8) Any tips/tricks/words of advice to aspiring travellers?

S: Pack light, read up on the place and set off with your head seething with curiosity. Curiosity may have killed the cat but it opens up a vista of delights for the traveller, I assure you!

9) How do you plan a trip? Things you make a note of, do’s, don’ts, itineraries, the process of selecting a place, where to stay, et al. What are your pet travel peeves?

S: Once I fix upon a destination, I do thorough research into the place, the B&Bs I plan to stay in, the food I will get there, the walks I will sign up for, the coach trips I will take. I’m a copious notes-taker and by the time I board that plane, I ’ll have an exhaustive list of just about everything concerned with the trip du jour.

My pet peeve, if peeve is the word I want, is the amount of time spent in the air to reach anywhere interesting. I watch movies, I read, I walk about the aisle but it’s still tedious.
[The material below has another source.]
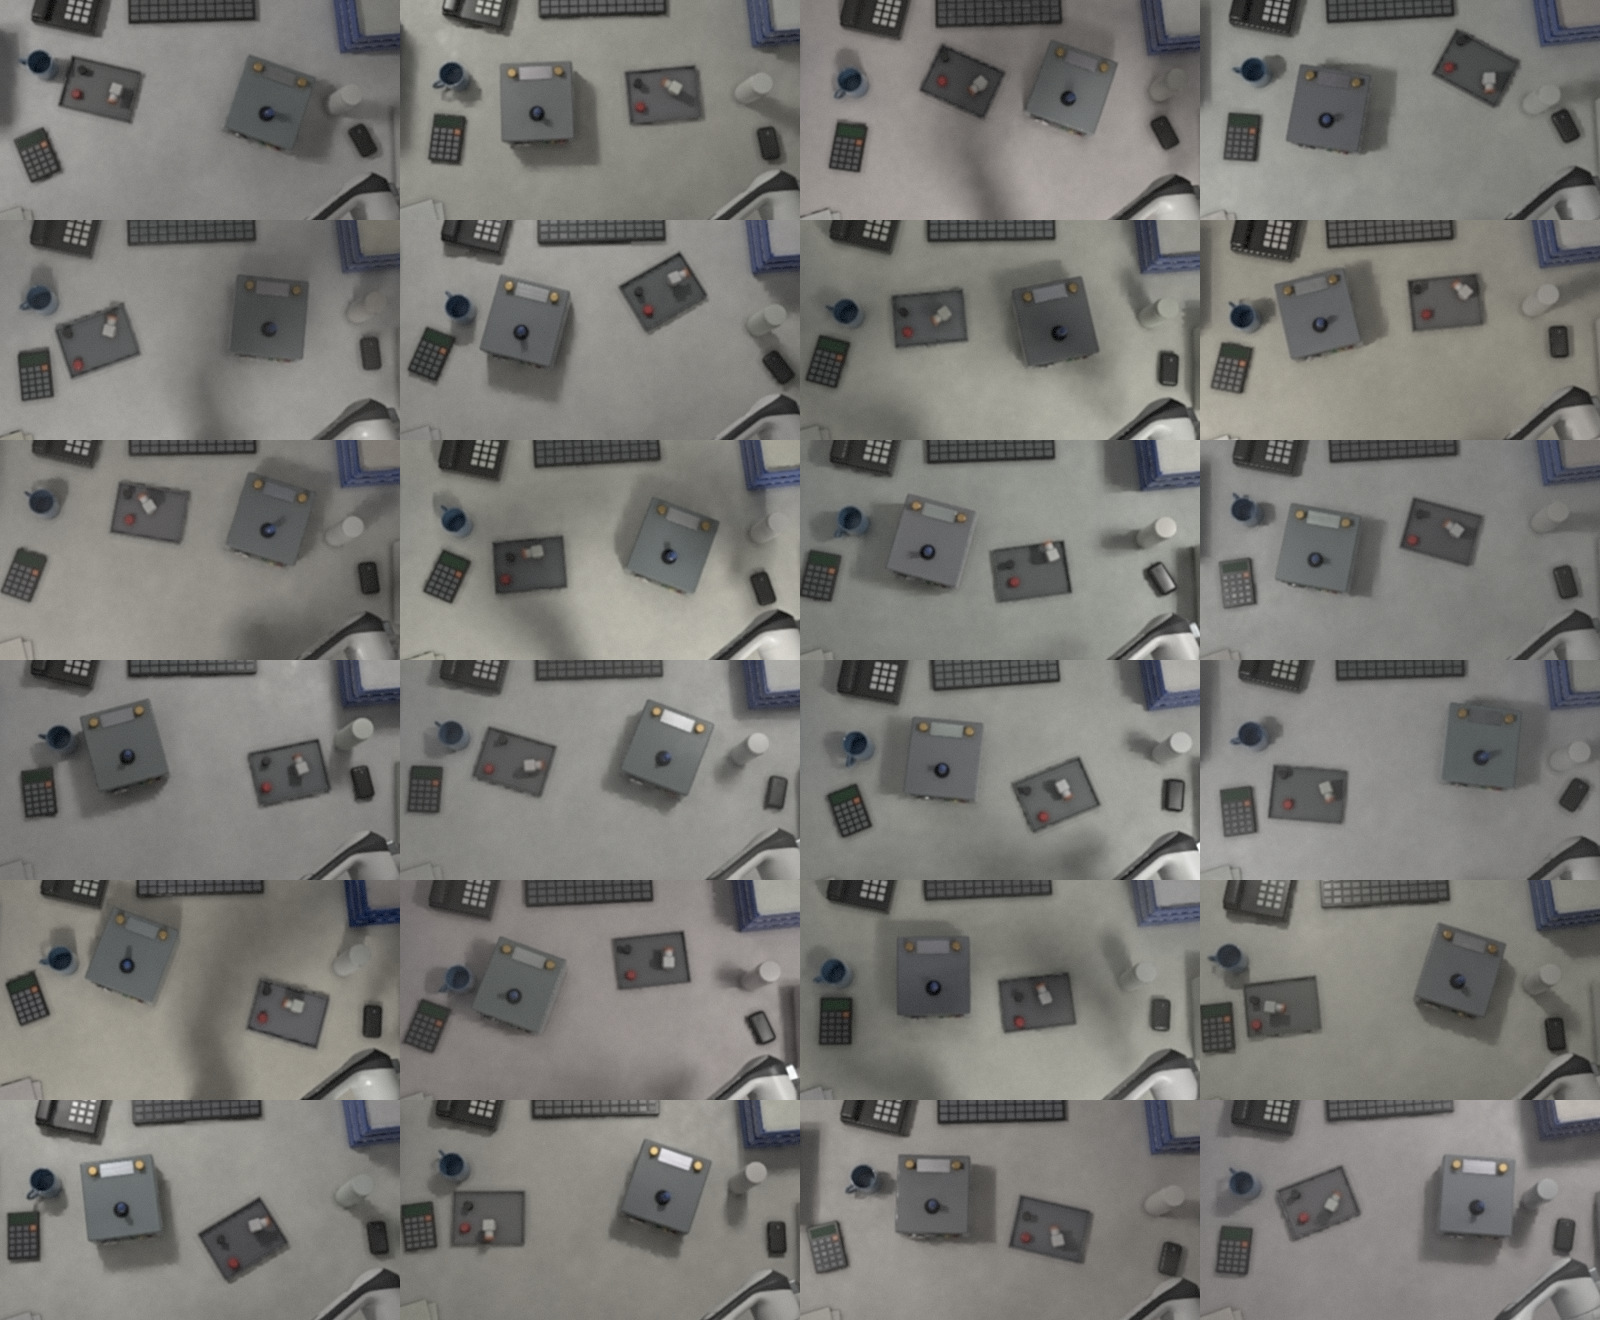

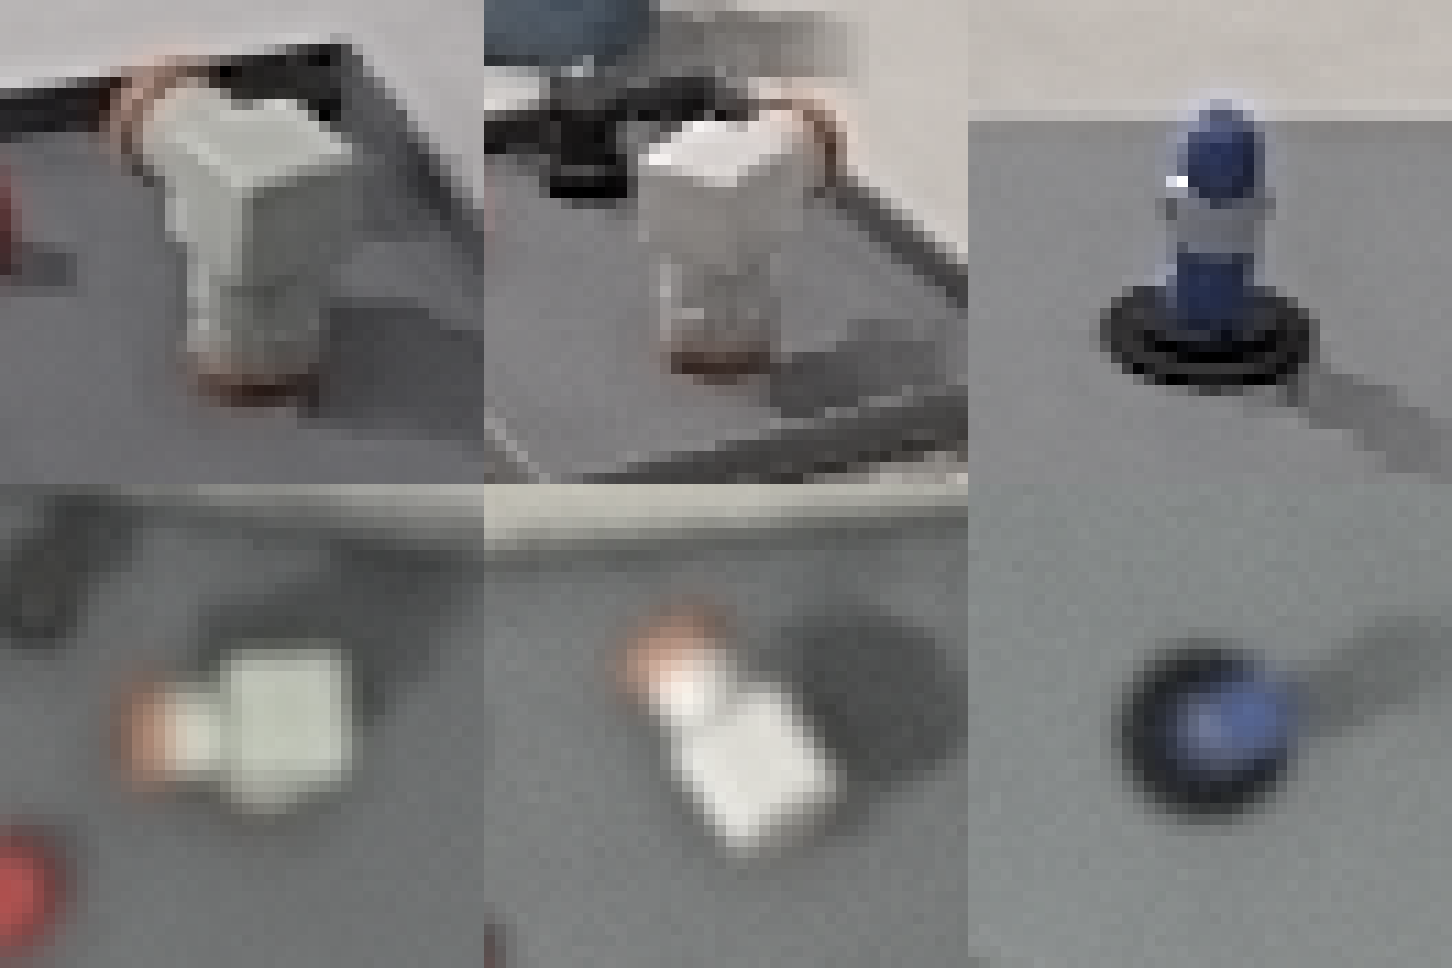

10) Let’s talk about the safety factor that comes in when you are a “woman traveller”.

S: It’s an unavoidable fact – a woman traveller is safer if she just follows some basic tenets about dressing appropriately, moving about in the safer areas, being watchful at all times, carrying pepper spray if she’s visiting areas not known to be safe, and generally conveying an air of utmost confidence. Women also have a finely honed sixth sense, and I’d advise tapping into that at all times.

11) How does your love for literature influence your travel or the stories you look for/at?

S: Oh, that’s a heavy influence. When I visit the Opera House, I’m thinking of Gaston Leroux’s phantom. When I visit Hobbiton, Tolkien is on my mind. I read Louis de Bernières’s novel Birds Without Wings just before I visited Turkey and that really changed the way I looked at the country. The way I look at a place is subtly tinged by the literature I have read about it.